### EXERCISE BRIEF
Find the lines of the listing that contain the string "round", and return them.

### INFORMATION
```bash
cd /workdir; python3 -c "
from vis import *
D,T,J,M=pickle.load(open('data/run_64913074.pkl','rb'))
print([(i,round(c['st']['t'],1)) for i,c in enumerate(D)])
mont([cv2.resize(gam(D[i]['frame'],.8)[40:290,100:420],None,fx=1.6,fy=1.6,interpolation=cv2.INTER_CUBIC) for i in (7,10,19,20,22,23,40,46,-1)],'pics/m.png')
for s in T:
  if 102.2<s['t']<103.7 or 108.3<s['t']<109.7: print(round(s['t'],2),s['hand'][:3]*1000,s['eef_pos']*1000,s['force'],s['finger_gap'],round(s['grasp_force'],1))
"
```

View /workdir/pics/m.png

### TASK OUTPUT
print([(i,round(c['st']['t'],1)) for i,c in enumerate(D)])
  if 102.2<s['t']<103.7 or 108.3<s['t']<109.7: print(round(s['t'],2),s['hand'][:3]*1000,s['eef_pos']*1000,s['force'],s['finger_gap'],round(s['grasp_force'],1))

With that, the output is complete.